O lugar de Iker Casillas na história do Real Madrid é indiscutível. Titular do clube desde os 18 anos, vencedor em duas Ligas dos Campeões e cinco Campeonatos Espanhóis, terceiro jogador com mais partidas. Pronto para se tornar recordista? O goleiro não precisaria de muito, mas isso talvez nunca aconteça. Casillas tem sua posição outra vez em xeque no Santiago Bernabéu. Pois os questionamentos sobre sua titularidade, que pareciam ter ficado para trás desde a saída de José Mourinho, voltaram à tona com Carlo Ancelotti.
A escolha de Diego López na estreia de La Liga surpreendeu a todos – e, segundo a atônita imprensa espanhola, até mesmo ao elenco. O treinador justificou sua decisão por achar que o virtual reserva estava um pouco à frente de Casillas e afirmou que esta não passa de uma opção eventual, não necessariamente o definitivo para a temporada. De qualquer forma, soou estranho. O capitão tinha sido titular na pré-temporada e os relatos eram de que estava voando nos treinamentos.
A postura de Ancelotti, no entanto, faz parecer que o problema com Casillas vai além do mero âmbito esportivo. Conforme o jornal El País, um dos pedidos de Mourinho para permanecer em Madri, como queria o presidente Florentino Pérez, era vender a “ovelha negra”. Por uma série de outros imbróglios, o português saiu. Mas a relação entre o dirigente e o capitão, que era basicamente institucional, teria se deteriorado ainda mais.
A motivação de Casillas seria outro problema. Depois de se lesionar na temporada passada e de ser colocado de lado, o goleiro não estaria demonstrando tanta vontade para dar a volta por cima. As vaias de parte da torcida, para quem estaria agindo contra o clube ao envenenar os companheiros contra Mourinho, também pesou. Neste domingo, mesmo começando do zero com Ancelotti, o camisa 1 sequer se aqueceu quando ficou sabendo que começaria no banco, com Diego López fazendo os trabalhos com Tomás Mejías, que sequer foi relacionado.
O vestiário do Real Madrid já não é o maior exemplo de união, especialmente da cisão criada nos tempos de Mourinho entre os partidários do técnico e seus opositores. A situação melhorou no fim da temporada passada, quando a maioria se voltou contra o português, mas não significa a coesão total do grupo. Qual o papel de Casillas na estabilidade deste ambiente? Sua preponderância é evidente, mas ainda não está claro para que lado pende na avaliação de Ancelotti depois de domingo.
Capitão em xeque: a situação não é inédita

A situação, de certa forma, lembra os últimos tempos de Raúl no Bernabéu.
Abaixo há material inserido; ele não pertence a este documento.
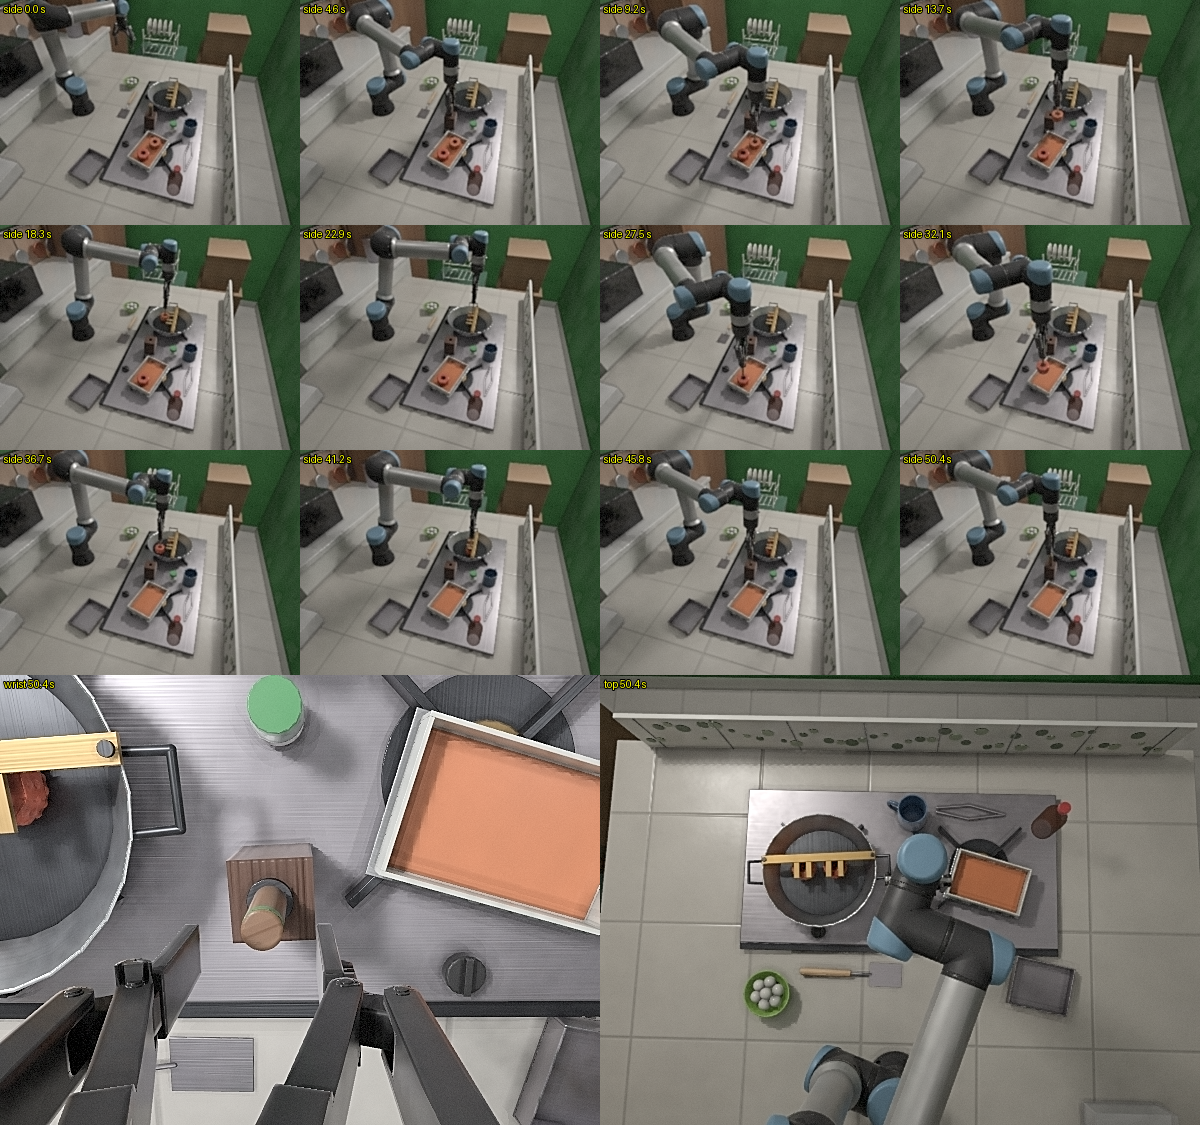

Mourinho descartou a permanência do camisa 7 principalmente para se livrar do “dono do time”. Será que o mesmo aconteceria com Casillas? Sua qualidade técnica é inegável e, no geral, o camisa 1 é superior a Diego López. Porém, a fase de seu concorrente é excelente e, contando que a postura do capitão esteja em questionamento, apostar em Diego não é nenhuma loucura.
Aos 32 anos, Casillas tem seu nome colocado no mercado. Surgiram especulações de que o goleiro poderia ir ao Barcelona e ao Manchester United, que a princípio são absurdas. O Arsenal também surge como concorrente, em uma de suas principais carências. Pela idade, o espanhol deve ter ao menos cinco anos de carreira. E considerando que poucos goleiros no mundo chegam ao seu nível, em uma posição carente em muitos gigantes europeus, mercado não deverá faltar ao camisa 1.
Tanta imaginação pode ser falsa. Ancelotti talvez volte a dar lugar cativo a Casillas no gol do Real. Todavia, parece haver pelo menos um aviso em toda essa história. Não é porque o espanhol detém a braçadeira de capitão que será o dono do time. Precisa estar igualmente concentrado e fechado com o treinador. Superar as desconfianças não será tão fácil, mas Casillas tem experiência para tanto. Até porque, se quiser fazer ainda mais história com os merengues e não comprometer seu desempenho com a seleção espanhola na Copa do Mundo por falta de ritmo, ele depende diretamente disso.